From BMX, to freestyle to mtb to road I have a GT of all kinds. Some I have a few of. This is sad news but not surprising.
The only question is which bike do I ride to get coffee later.

Tom
Tom
1 hour ago

Sad news indeed for a once iconic brand. However, look at the products they’ve put out in the past few years and this isn’t at all surprising. The days of the Xizang are long gone and their current crop of bikes looks more like a big box retail model you’d find at Target. I hope this is truly a pause/recalibration because it would be great to see this brand resurrected.

M G
M G
1 hour ago
Reply to  Tom

I have one of GT’s Grade Carbon gravel bikes and it’s anything but big box. In a stable that includes ten other Ti, steel, alloy and carbon fiber bikes (mine), its performance is hardly compromised relative to the others. I love riding it.

jason
jason
1 hour ago

GT has been completely disappointing with their bikes over the last few years. I have no regrets about the brand. It was all foreseeable.
And let’s be honest, it was never that great a brand…

Speshy
Speshy
17 seconds ago
Reply to  jason

This the brand that brought us the Pro Performer, Mach-One, Dyno VFR, and all that triple triangle greatness. These bikes are icons and so full of meaning to me and others.
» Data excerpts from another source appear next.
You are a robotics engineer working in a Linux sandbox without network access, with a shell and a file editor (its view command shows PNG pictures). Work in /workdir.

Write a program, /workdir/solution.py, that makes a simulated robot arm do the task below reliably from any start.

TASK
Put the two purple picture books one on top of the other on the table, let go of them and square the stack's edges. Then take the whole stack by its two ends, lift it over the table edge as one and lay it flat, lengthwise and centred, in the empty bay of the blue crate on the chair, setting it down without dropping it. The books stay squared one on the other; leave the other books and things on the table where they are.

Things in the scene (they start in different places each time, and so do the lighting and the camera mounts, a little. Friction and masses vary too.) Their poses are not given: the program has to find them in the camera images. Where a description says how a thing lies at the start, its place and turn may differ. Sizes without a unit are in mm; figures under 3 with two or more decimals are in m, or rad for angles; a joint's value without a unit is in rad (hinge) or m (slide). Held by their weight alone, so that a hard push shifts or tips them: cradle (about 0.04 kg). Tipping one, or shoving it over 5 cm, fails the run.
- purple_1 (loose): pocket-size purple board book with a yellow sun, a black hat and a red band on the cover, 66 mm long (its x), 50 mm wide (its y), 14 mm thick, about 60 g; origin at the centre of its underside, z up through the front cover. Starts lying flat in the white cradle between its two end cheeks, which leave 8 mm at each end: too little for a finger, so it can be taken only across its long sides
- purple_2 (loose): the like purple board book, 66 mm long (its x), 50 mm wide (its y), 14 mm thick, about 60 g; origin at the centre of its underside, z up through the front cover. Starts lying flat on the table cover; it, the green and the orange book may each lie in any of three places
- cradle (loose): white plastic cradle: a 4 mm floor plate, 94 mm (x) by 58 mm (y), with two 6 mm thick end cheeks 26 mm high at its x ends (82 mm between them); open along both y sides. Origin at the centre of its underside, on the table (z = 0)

If you don’t regret this that’s okay but my soul just died a little and I know a lot of others are hitting up eBay right now to see their childhood bikes getting sold for 20x what they paid for them.

Billyshoo
Billyshoo
44 minutes ago

Thanks for sharing that vintage (circa ’99) ad campaign, Ron. I do remember the second one now, but that first one is one of my all-time favorite ads. The news disappoints me, too, but to your point about the glory of those ’90s heydays, the brand has never come close to reattaining that reputation since the sale to Pacific. I hope someday they can once again be the type of bike company that you, your coworkers, Gary, Richard, and all the customers and fans built once upon a time.